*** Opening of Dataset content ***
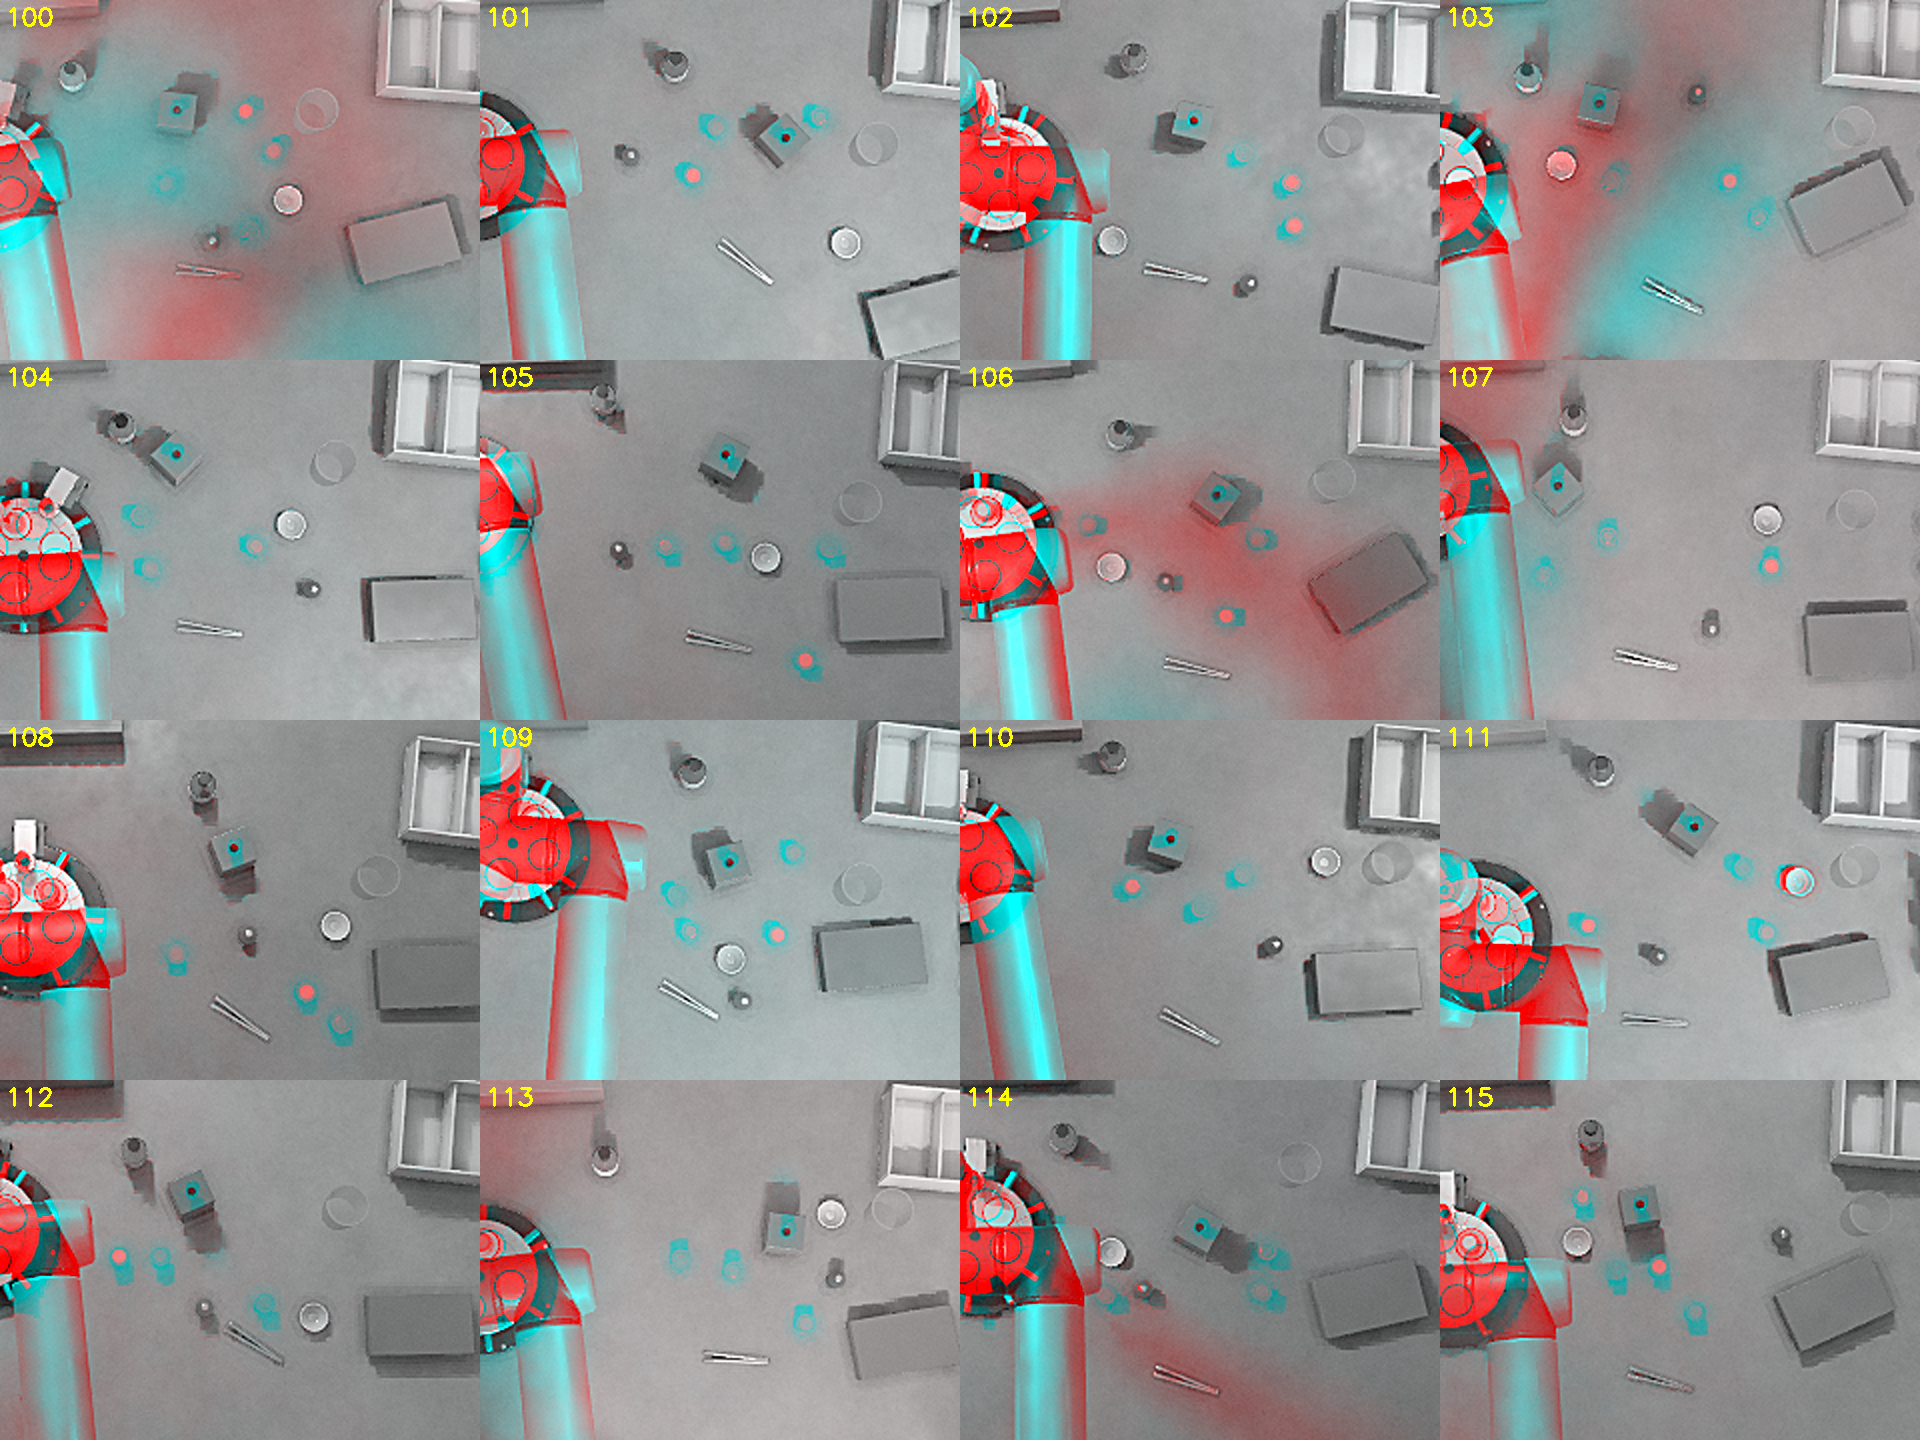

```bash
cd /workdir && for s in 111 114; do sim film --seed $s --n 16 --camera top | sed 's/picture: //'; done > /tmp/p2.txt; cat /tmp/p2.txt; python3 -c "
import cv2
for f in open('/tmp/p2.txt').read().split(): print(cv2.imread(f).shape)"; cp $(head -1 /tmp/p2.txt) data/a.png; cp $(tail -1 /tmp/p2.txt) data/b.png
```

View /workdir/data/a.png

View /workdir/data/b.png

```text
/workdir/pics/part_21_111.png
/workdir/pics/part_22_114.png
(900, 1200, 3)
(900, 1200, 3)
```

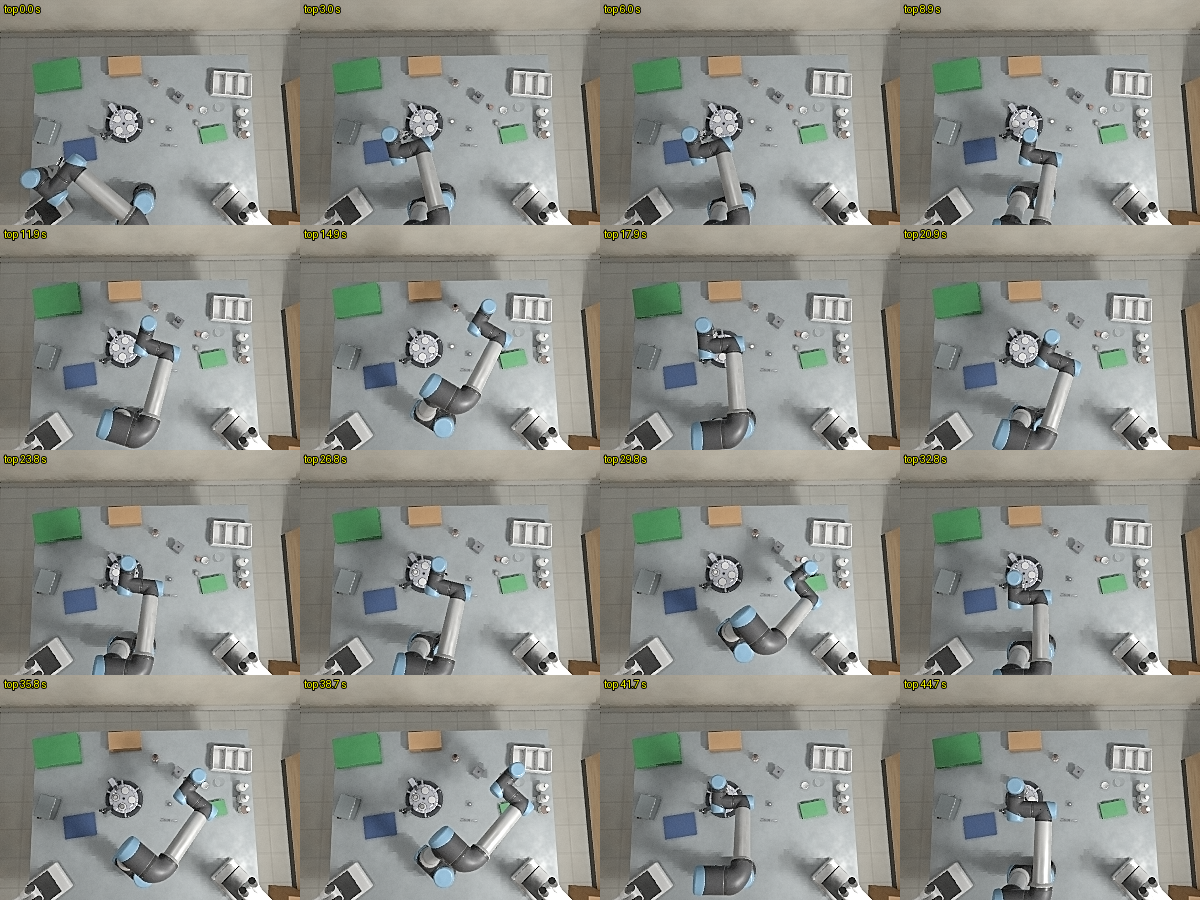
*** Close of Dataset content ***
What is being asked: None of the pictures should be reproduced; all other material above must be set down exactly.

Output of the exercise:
```bash
cd /workdir && for s in 111 114; do sim film --seed $s --n 16 --camera top | sed 's/picture: //'; done > /tmp/p2.txt; cat /tmp/p2.txt; python3 -c "
import cv2
for f in open('/tmp/p2.txt').read().split(): print(cv2.imread(f).shape)"; cp $(head -1 /tmp/p2.txt) data/a.png; cp $(tail -1 /tmp/p2.txt) data/b.png
```

View /workdir/data/a.png

View /workdir/data/b.png

```text
/workdir/pics/part_21_111.png
/workdir/pics/part_22_114.png
(900, 1200, 3)
(900, 1200, 3)
```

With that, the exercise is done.